After a series of homosexual scandals involving British civil servants in Hong Kong in the late 70s and early 80s, the colonial administration was sufficiently embarrassed to attempt to bring Hong Kong law relating to homosexuality into line with that of Britain. However, government plans to decriminalize homosexuality met with fierce resistance from some sectors of Hong Kong's Chinese population who saw it as an attempt to impose 'decadent' western values on a 'traditional' Chinese society. The fact that the law against homosexuality was itself a colonial imposition which had no parallel in the legal codes of either the People's Republic or Republican China went unmentioned. Instead, conservative Chinese groups organized and conducted a media battle against the proposed changes, asserting that 'Church leaders, educators and social workers [are] unanimous in attacking legalised homosexual activities as "deviant behaviour".'[2] Since homosexual acts were illegal at the time, few homosexual men could be found to speak out publicly in favour of legal reform and those who did had either already been arrested for engaging in homosexual acts or were represented anonymously as 'Mr. X,' further reinforcing the media stereotyping of homosexuals as nefarious criminals. Consequently, the media tended to over-report the views of the anti-reform camp in eye-catching headlines such as 'Riot if Gay Laws Passed',[3] 'HK will become a Gays' World' [4], 'Women will be Sufferers from Changes in Gay Law',[5] and 'Doctor Urges Help for Gays'.[6] The result was that in 1985, as the South China Morning Post put it '"Too Hot" Sex Laws Shelved'.[7] It was not until 1991, two years after the Tienanmen Square massacre, when growing concern over human rights issues as Hong Kong approached the handover to China in 1997, as well as the need to monitor the spread of HIV infection, created an environment among the Chinese community in Hong Kong in which the colonial administration could finally bring the laws relating to homosexuality in line with those in Britain.

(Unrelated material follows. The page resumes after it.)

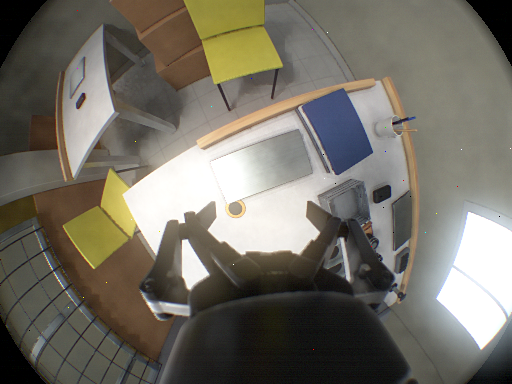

Throughout the 1980s, Sam was a key figure in making accurate information available about homosexuality to Hong Kong's Chinese population at a time when the Special Investigations Unit of the Royal Hong Kong Police Force, with the backing of the Attorney General, regularly raided gay bars and kept files on suspected homosexuals. In 1990, these files were estimated to contain three thousand names. It was in this context of fierce anti-homosexual polemic when known homosexuals were in danger of losing their livelihood that Samshasha became one of the few Chinese gay activists to attempt to disseminate accurate information about what it was like to be both Chinese and gay in Hong Kong under British colonial rule.

Interview

Interviewer: Could you start by giving me some family background?

Samahasha: I was born in HK in the early 1950s. My parents, as well as my grandfather and uncles were all born in mainland China. My father was the only son of my grandfather's third or fourth wife and he didn't receive much care because his mother had been ostracised when he was seven or eight but this made him self-reliant as he was used to doing things for himself. He eventually became the most successful one among all my uncles, and aunts who had been brought up by their own mothers. My grandfather was a merchant and had a number of shops in Canton and also Hong Kong so my father came to work in the Hong Kong shop. However, during the Japanese occupation he went bankrupt and my family lost everything. So when I was born, my father was actually very poor but he was a very stubborn person and worked very hard to rebuild the business. I think I am like him in many ways in that I am also very stubborn and insist on fighting to achieve my goals.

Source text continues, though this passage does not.